Abandonei a modalidade, uma vez mais por motivos de saúde e, finalmente, percebi que jamais poderia ser um atleta profissional, ao contrário de alguns amigos e familiares que conseguiram carreiras no desporto. Do râguebi ficou o gosto pela camaradagem e pela união, bem como pela rapidez de raciocínio.
A última modalidade que pratiquei foi as Damas. Sempre julguei que era um gajo com uma inteligência acima da média e com 16/17 anos pensei que ganhar muitas vezes nas Damas com os pais e amigos era um super-cérebro equiparado ao mestre Kasparov do Xadrez. Ilusão. Em três ou quatro torneios que participei fui sistematicamente eliminado nas duas primeiras rondas.
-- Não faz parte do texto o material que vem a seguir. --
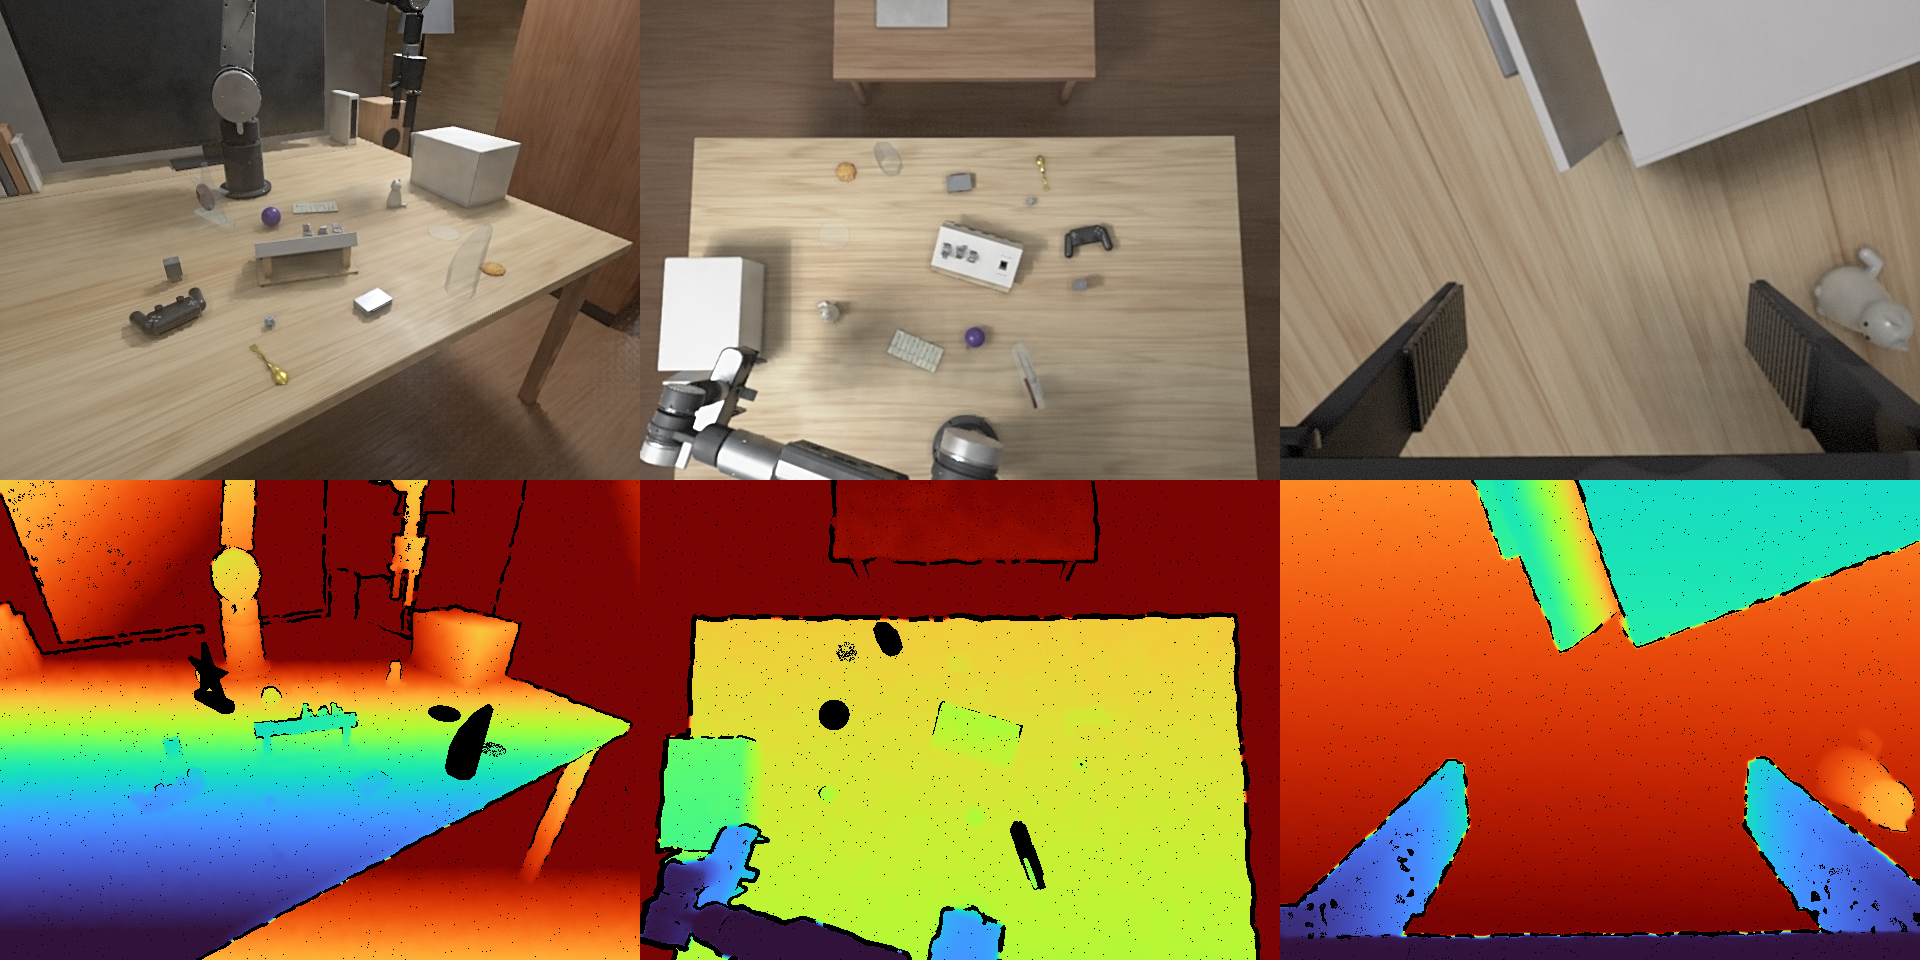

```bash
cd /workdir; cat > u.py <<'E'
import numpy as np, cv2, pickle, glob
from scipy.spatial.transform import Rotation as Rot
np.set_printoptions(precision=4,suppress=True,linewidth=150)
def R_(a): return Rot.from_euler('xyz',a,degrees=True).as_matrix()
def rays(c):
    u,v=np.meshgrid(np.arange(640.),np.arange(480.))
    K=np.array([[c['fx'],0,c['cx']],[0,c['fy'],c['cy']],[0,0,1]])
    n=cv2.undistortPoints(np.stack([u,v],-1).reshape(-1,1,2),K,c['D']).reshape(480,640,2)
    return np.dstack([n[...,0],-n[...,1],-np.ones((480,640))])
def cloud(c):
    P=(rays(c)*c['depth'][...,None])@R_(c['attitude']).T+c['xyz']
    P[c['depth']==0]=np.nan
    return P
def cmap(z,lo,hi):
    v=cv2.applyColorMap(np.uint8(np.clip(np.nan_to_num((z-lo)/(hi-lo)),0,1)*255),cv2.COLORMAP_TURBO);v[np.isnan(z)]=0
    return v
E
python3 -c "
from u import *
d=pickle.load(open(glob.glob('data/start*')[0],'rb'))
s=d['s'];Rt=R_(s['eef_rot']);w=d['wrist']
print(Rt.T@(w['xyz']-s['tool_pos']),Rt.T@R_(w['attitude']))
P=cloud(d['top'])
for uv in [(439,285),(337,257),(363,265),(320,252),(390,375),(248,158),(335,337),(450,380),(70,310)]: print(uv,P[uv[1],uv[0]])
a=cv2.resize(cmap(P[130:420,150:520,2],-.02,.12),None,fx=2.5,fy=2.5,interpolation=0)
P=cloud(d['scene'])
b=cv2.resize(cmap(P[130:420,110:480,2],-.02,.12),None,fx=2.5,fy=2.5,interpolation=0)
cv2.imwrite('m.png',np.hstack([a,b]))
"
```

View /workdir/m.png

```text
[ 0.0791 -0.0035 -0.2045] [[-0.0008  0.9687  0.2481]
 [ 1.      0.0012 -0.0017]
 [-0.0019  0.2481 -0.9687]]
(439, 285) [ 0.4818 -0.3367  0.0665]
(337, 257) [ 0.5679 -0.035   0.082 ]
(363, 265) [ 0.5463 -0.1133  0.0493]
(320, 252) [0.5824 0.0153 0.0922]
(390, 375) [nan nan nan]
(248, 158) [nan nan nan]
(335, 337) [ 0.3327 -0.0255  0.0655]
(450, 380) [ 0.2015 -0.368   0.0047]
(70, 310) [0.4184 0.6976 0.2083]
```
Mesmo com o treino, pensava eu que, poderia desenvolver e tornar-me, mais competitivo. Aprendi, pelo contrário que terei sempre de contar com a esperteza, inteligência e experiência dos outros. Primeira grande lição de vida. Ainda hoje tenho isso presente. Não ligar ao que os outros dizem, mas pensar no que dizem e agir segundo o meu raciocínio, depois de avaliar as todas probabilidades. Quase que funciona sempre. Mas, como de fracassos e sucessos se vive, acaba por ser a forma de melhorar o nosso desempenho pessoal, social e colectivo. Ganhei uma única medalha, porque apesar de ser o penúltimo, havia medalhas para todos. Foi no desaparecido Grupo Desportivo dos TLP, empresa onde trabalhava o paizinho, que isso aconteceu. Cresci e deixei as Damas, até porque nos anos 80, surgiram mais jogos de inteligência como sejam o Master Mind, e quase de imediato, a meio da década os primeiros jogos Arcade de computador e outros que tais. Acabou-se. Cresci e nunca mais joguei essas coisas. Voltei agora aos 60, ou quase, aos novos jogos instalados a partir de APP, mas isso não é desporto. Pois não!
Perdeu-se o atleta ganhou-se um escritor. Quer dizer, acho eu!